Новочеркасск пробуждался так же рано, как и его предшественник древний Черкасский городок. Городской образ жизни, постепенно входивший в силу, еще не в состоянии был пока победить тот древний, патриархальный ритм, в котором жили от рассвета и до заката все придонские станицы. Однако в новой столице донского края уже твердо наметилось различие между образом жизни окраины и центра.

На окраине утвердился прочный, выверенный десятилетиями сельский темп жизни, на котором воспитывались тысячи казачьих семей. Здесь рано вставали и столь же рано ложились. В маленьких и больших двориках под железными, деревянными и уже совсем редкими камышовыми крышами бытие казачьих семей протекало, как и во все предыдущие времена. На рассвете пастухи выводили общественное стадо пастись в степь или на займище, казачки, закутав от солнца свои лица ситцевыми платками, ревностно копались в грядках или на собственном подворье либо после третьих петухов уходили на бахчи и огороды за разводным мостом, где росли арбузы, дыни, картофель, огурцы и знаменитые, из Кривянской станицы, помидоры, вкуснее которых не было, вероятно, на всем белом свете.

Река Аксай кишела рыбой, каюки и баркасы бороздили ее днем и ночью, а в самые обыкновенные вентери заходили порой не только сазаны, чебаки и сулы, но даже и царская рыба — осетр.

Вечером, принарядившись празднично, шли казаки и казачки целыми семьями помолиться богу — либо в ближайшую церквушку, либо в Вознесенский собор, что стоял на самой главной из городских площадей.

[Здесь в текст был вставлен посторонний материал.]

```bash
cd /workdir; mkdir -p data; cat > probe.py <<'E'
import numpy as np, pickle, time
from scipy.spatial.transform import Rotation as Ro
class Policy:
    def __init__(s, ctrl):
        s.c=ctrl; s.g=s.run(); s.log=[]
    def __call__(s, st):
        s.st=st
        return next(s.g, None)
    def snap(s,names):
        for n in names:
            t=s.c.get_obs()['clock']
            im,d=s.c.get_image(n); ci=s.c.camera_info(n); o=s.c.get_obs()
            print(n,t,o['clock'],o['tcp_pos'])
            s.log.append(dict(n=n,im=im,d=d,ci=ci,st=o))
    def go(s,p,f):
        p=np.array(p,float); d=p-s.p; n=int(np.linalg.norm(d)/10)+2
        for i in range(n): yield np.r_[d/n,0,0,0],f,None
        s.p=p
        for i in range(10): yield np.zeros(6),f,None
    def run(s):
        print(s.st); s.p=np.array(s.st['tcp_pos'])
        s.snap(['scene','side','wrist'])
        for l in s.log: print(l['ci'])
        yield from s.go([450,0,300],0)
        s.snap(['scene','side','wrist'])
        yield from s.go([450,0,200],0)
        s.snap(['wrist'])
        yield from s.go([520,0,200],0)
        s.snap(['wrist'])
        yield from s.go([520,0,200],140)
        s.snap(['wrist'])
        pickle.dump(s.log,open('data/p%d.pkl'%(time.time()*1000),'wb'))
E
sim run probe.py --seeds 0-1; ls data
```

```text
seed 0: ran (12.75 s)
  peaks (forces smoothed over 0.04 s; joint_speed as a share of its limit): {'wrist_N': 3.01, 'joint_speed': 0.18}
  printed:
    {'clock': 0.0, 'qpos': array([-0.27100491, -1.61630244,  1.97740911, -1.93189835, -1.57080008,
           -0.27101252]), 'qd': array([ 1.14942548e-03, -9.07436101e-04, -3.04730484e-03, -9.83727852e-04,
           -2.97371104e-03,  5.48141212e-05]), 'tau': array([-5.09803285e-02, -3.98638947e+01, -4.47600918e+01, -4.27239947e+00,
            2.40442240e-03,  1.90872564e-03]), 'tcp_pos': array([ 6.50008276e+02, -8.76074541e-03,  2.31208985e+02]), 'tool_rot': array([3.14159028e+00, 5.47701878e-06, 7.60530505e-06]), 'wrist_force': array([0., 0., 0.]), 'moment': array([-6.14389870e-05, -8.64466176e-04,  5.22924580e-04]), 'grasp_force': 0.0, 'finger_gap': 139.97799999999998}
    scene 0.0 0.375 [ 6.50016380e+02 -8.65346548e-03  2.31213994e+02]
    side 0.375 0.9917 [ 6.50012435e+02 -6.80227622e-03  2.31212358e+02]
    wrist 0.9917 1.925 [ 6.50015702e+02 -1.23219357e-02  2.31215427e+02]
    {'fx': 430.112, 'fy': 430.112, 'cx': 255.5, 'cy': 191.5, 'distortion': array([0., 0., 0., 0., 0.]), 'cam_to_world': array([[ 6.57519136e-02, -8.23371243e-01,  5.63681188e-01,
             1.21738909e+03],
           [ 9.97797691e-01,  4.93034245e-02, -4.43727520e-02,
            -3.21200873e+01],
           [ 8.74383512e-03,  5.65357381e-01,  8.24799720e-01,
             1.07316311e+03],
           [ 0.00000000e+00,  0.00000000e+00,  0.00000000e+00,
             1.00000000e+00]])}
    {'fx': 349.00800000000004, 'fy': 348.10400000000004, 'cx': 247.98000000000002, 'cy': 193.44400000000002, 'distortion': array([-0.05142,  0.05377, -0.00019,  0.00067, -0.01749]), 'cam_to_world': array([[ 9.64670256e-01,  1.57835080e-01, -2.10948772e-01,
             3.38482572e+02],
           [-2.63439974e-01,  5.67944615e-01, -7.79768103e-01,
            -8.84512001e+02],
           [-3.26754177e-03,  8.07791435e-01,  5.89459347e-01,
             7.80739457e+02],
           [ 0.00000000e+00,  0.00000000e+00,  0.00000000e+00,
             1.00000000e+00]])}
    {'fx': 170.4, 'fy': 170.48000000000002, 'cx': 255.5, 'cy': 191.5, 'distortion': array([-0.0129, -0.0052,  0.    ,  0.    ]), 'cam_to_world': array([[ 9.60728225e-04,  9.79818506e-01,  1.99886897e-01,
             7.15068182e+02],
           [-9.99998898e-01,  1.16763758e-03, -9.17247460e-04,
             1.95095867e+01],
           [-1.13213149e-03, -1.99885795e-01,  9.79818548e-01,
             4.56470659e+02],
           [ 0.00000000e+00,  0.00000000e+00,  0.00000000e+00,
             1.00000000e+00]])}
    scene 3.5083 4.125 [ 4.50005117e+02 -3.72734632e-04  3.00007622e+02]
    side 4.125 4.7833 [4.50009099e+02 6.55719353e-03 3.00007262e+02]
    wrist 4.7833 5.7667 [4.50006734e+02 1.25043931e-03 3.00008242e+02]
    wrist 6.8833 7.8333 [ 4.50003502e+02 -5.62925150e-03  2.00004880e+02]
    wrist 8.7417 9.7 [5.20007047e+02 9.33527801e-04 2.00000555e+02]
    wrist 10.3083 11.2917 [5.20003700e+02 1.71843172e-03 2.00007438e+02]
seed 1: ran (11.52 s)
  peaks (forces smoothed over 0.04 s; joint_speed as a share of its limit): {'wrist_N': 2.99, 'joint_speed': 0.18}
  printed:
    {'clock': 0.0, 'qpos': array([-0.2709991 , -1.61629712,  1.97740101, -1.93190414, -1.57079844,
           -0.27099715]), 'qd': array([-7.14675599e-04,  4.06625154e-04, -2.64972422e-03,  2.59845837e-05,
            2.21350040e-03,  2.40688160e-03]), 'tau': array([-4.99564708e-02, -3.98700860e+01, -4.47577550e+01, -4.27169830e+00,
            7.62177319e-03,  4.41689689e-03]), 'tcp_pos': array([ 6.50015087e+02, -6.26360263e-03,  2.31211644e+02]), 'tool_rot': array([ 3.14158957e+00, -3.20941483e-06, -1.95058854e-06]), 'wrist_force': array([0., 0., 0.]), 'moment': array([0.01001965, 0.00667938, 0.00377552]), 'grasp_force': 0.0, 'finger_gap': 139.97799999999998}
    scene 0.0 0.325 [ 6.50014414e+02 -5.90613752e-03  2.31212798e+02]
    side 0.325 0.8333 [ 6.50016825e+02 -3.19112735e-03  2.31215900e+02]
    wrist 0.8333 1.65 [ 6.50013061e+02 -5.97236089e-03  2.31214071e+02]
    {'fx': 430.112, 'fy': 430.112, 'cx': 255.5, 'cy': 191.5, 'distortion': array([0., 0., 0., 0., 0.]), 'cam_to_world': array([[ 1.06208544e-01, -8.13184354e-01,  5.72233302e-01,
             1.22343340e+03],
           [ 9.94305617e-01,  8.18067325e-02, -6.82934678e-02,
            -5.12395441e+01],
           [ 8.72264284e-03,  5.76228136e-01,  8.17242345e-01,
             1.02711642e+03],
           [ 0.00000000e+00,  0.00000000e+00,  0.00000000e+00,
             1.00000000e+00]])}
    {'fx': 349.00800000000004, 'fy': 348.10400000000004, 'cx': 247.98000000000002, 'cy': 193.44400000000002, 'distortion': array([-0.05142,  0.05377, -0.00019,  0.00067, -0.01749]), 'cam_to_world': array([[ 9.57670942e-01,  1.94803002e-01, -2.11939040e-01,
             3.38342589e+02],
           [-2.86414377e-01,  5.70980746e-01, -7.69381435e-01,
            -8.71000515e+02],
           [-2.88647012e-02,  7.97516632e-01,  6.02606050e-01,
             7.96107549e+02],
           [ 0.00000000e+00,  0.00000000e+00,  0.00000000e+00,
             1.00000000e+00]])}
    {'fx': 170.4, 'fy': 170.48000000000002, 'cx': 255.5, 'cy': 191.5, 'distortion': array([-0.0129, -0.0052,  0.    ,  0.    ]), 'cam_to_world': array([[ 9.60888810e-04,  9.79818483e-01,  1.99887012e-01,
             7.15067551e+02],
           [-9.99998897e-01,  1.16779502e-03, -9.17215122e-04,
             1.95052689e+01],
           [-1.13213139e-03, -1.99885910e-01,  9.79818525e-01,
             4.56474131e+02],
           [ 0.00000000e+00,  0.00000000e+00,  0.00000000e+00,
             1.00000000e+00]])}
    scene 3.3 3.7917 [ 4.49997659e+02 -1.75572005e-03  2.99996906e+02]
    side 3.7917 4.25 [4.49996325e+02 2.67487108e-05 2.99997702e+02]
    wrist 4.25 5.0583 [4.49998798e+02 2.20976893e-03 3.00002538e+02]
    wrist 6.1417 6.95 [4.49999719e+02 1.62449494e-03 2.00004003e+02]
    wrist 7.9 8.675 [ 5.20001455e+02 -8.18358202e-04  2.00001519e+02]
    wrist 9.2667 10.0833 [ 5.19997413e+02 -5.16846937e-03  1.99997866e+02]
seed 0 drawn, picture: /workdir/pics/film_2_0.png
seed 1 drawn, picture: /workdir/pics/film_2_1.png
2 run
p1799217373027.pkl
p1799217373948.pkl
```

Но это в тех случаях, когда хотелось и себя показать и людей посмотреть. Обычно же в поздние часы окраинных жителей редко можно было увидеть в центральной части города. Зато центр уже вовсю жил своею особой, невиданной для станичного казачества жизнью.

Откуда ни возьмись, в Новочеркасск нахлынуло столько дворянства и разных прочих благородных, а больше околоблагородных людей, что простому казаку трудно было пройти по центру без опаски задеть кого-либо локтем. Уже появилось общество донских торговых казаков, дворянское собрание, центр украсился домиками с лепными карнизами и разного рода украшениями на фасадах. Были выстроены дома воинской экспедиции, «гофспиталь» с аптекою, гимназия. По вечерам в лучшем трактире купца Раздорина, открытом специально для господ офицеров на самой главной улице, бойко играл оркестр.

Не дремало и купечество. Из Нахичевани и Ростова ежедневно завозились тюки с товарами, открывались новые лавки и магазины. На жестяных вывесках над входами в них крупными буквами были начертаны фамилии владельцев. В трех или четырех местах появилась и торговля Федора Кумшатского. Большой винный магазин, булочная, скобяная лавка и даже гастрономия, пользовавшаяся большим спросом у представителей благородного сословия. Годы войны мало что изменили в его внешнем облике и навряд ли высекли хотя бы одну лишнюю морщинку на сытом лице. По-прежнему хитровато щурились бойкие, заплывшие жиром глазки и лоснился красноватый нос. Вопреки всеобщему ожиданию, он довольно спокойно перенес ранение сына, потерявшего глаз, лишь скорбно вздохнул и скрестил на груди руки с толстыми, как немецкие сосиски, пальцами.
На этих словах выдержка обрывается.